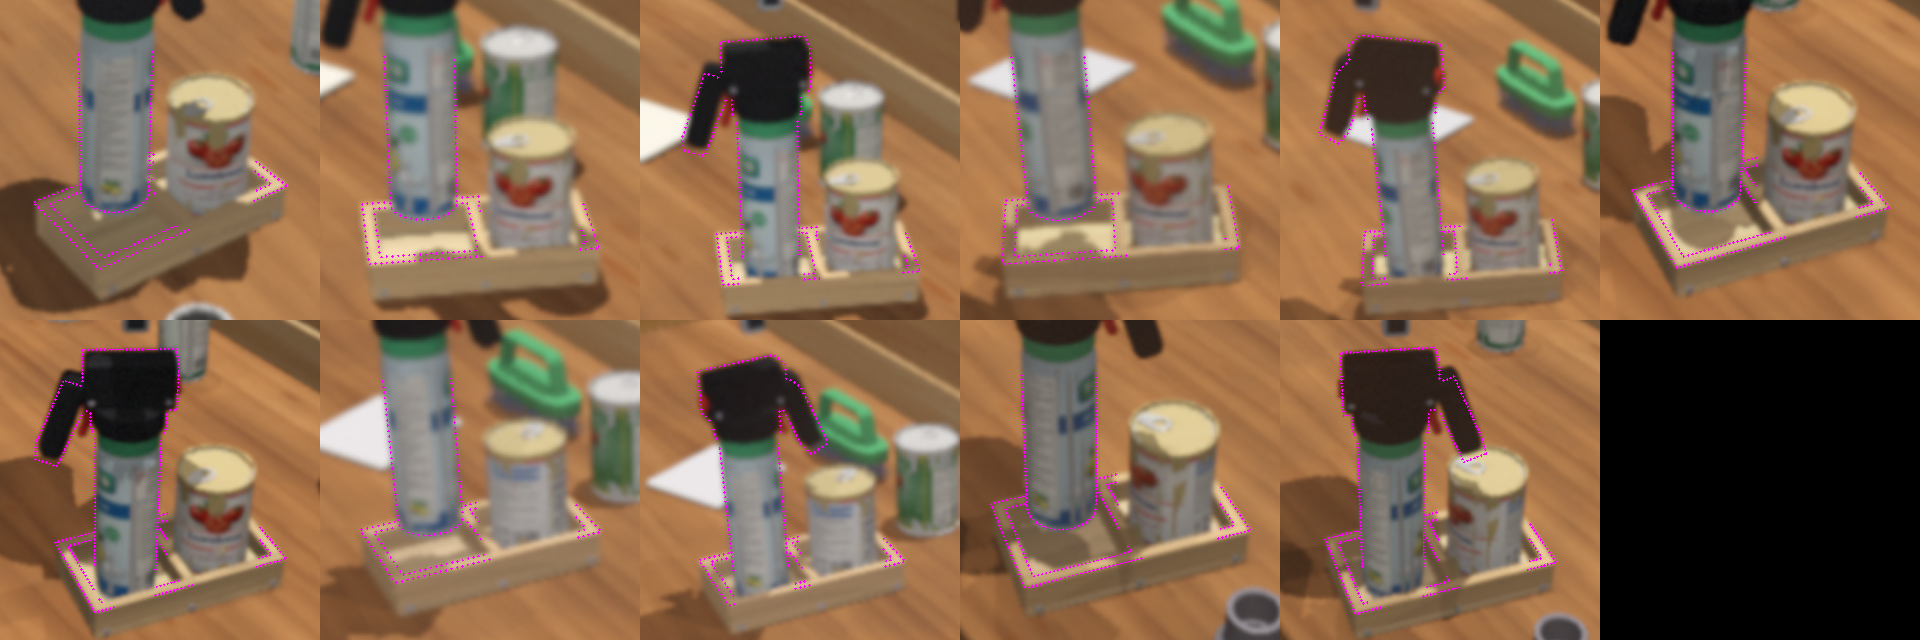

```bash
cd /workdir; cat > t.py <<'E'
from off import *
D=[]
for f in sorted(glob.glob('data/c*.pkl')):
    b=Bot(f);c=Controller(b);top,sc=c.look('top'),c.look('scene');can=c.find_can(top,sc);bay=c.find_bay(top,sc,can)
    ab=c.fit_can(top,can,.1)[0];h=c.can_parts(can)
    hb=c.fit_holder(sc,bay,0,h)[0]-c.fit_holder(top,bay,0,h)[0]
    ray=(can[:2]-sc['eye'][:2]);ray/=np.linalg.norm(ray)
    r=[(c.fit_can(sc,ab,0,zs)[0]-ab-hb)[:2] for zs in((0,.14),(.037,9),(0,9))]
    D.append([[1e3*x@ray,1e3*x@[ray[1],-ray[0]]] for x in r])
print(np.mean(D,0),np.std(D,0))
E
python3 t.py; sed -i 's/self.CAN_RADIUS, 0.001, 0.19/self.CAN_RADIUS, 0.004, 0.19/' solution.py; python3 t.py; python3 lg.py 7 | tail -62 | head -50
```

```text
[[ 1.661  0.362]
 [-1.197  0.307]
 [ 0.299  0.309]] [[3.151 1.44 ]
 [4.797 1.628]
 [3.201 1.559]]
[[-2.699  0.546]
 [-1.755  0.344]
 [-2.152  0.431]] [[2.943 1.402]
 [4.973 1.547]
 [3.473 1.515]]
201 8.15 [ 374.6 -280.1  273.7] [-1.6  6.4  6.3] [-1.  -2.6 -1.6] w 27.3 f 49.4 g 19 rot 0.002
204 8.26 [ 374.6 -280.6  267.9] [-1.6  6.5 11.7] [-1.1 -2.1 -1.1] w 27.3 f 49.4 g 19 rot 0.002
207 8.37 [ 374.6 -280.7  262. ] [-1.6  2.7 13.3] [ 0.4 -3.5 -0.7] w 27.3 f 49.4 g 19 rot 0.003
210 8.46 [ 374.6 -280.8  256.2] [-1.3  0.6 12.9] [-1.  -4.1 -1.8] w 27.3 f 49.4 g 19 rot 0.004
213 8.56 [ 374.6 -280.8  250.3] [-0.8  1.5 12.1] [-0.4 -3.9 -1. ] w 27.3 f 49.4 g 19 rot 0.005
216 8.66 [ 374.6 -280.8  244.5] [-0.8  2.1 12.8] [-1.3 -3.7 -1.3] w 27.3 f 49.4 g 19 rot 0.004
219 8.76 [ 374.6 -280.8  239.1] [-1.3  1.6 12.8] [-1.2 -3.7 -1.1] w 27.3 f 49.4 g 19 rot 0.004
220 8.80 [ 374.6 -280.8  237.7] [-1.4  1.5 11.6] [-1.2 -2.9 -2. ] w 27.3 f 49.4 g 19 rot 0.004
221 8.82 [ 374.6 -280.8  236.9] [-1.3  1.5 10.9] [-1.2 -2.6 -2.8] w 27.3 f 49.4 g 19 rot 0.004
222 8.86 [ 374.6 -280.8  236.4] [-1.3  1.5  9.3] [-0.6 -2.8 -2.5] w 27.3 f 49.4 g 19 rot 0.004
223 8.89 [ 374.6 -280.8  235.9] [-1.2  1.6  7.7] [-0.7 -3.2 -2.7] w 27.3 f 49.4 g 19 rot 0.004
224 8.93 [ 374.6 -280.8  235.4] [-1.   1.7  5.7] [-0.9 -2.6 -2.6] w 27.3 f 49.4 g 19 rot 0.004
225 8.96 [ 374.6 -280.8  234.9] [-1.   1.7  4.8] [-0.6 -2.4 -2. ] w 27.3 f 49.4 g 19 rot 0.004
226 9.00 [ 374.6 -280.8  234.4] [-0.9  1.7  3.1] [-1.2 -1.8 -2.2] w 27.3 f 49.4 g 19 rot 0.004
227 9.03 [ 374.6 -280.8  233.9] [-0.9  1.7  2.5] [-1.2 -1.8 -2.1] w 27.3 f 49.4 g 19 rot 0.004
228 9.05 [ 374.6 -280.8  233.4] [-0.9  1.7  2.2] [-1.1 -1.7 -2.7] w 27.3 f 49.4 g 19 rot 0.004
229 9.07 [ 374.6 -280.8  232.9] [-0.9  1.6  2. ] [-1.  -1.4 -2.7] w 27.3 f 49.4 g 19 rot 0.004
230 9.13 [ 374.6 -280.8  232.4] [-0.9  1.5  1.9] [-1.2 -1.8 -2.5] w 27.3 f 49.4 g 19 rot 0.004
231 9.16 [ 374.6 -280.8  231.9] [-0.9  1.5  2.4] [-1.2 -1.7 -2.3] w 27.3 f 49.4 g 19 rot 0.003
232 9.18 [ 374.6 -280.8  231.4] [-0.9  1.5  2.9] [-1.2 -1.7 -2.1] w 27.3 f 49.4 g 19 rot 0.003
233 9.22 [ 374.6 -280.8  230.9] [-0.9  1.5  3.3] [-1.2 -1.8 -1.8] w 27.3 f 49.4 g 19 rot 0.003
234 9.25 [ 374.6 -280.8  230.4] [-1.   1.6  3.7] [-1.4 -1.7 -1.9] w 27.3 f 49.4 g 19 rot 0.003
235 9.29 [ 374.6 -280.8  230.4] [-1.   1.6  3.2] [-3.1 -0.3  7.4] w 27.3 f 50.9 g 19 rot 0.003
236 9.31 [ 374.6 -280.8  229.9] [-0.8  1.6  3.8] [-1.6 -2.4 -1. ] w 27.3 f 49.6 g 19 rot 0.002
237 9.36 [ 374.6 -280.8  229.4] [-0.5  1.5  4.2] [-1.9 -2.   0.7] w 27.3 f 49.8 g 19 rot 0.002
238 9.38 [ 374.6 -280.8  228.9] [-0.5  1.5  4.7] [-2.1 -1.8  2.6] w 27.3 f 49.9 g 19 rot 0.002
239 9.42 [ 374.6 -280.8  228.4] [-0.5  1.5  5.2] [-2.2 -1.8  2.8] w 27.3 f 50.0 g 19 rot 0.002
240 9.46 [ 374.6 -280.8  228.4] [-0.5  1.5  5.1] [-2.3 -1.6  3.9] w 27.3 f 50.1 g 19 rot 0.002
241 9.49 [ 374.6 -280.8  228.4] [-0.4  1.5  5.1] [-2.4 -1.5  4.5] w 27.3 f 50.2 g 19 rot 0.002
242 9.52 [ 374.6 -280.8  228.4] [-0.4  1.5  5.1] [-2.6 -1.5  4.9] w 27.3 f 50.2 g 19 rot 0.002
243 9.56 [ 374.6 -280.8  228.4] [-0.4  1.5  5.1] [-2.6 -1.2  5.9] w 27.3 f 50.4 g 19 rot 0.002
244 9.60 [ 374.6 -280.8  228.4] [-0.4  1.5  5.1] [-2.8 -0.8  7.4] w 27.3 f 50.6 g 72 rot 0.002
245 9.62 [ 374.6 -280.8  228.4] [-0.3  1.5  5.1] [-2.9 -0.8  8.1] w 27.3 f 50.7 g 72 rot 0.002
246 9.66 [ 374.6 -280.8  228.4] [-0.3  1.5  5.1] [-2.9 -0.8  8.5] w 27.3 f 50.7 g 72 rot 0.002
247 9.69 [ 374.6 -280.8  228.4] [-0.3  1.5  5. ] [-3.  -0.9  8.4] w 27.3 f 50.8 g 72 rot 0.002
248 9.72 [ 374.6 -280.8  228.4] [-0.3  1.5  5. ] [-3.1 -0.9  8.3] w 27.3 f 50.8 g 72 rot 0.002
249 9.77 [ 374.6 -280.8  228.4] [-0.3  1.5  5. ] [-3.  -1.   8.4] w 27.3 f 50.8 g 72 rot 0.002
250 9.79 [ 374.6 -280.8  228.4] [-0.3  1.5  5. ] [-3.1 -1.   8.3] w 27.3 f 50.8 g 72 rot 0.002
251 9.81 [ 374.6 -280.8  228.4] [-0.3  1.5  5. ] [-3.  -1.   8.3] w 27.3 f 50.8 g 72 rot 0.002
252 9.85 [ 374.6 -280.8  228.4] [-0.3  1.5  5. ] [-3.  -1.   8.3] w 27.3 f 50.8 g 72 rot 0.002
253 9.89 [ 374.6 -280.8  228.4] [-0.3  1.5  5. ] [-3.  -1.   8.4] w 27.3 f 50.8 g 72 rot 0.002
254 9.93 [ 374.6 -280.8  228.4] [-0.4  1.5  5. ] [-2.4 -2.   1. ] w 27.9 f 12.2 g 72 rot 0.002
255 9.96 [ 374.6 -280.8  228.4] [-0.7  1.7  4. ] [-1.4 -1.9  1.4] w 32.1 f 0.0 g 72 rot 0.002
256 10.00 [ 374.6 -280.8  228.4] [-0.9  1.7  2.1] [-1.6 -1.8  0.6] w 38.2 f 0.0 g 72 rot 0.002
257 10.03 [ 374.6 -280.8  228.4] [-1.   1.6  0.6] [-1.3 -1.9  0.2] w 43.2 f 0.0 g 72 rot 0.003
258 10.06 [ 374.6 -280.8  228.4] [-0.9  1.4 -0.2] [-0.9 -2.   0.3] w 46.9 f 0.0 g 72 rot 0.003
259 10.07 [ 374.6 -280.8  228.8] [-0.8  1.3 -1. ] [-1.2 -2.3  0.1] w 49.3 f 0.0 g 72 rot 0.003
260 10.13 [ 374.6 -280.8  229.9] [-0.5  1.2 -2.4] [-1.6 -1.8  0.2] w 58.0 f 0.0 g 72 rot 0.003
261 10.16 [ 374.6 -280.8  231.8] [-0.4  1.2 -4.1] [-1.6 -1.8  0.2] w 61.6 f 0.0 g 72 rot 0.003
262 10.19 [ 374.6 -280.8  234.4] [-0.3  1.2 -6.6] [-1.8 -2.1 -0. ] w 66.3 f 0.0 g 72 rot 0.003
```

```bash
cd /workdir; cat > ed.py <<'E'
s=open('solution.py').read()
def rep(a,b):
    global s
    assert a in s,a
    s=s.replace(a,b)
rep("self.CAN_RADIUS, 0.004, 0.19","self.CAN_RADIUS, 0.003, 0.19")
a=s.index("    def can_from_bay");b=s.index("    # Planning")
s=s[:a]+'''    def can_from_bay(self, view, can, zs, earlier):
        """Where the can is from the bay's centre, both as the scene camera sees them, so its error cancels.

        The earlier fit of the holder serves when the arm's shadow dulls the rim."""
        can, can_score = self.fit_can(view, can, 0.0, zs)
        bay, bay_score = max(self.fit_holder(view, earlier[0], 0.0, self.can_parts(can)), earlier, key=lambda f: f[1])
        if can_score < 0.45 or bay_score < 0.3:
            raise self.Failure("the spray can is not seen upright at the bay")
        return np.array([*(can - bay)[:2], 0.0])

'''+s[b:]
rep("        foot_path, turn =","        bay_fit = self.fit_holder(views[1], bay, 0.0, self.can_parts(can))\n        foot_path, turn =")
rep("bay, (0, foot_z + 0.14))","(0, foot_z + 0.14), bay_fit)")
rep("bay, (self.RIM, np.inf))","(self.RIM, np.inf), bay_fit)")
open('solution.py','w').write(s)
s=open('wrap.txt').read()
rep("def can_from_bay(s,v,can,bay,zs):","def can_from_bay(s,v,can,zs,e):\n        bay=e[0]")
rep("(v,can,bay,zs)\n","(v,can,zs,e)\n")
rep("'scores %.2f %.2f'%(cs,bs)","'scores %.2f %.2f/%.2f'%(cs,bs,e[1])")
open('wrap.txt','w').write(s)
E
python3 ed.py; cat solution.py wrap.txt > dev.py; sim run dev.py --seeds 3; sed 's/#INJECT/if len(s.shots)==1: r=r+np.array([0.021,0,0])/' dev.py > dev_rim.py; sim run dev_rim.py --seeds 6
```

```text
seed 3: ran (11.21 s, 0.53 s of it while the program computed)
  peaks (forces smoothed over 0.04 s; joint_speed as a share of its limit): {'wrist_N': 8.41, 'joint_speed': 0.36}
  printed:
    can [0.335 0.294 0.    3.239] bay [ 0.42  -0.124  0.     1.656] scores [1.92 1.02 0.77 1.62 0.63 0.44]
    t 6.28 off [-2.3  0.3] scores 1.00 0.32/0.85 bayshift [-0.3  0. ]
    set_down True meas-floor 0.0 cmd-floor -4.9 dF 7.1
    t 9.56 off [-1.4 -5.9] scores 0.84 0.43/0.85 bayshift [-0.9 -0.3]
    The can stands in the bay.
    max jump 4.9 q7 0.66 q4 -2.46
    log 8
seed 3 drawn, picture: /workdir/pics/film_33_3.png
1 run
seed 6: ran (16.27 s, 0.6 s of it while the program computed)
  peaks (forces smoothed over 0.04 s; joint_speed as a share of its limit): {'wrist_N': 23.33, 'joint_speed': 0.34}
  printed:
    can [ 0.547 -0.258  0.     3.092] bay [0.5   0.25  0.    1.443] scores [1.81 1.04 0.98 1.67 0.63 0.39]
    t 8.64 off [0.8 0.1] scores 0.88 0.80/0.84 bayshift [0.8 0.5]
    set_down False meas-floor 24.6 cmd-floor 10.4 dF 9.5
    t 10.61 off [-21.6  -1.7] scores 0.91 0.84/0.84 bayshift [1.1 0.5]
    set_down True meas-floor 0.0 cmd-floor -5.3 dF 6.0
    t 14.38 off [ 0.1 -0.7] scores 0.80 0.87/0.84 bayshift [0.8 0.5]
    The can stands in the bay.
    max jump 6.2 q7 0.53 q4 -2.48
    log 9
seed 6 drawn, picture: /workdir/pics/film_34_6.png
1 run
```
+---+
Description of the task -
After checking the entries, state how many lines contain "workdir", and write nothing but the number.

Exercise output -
4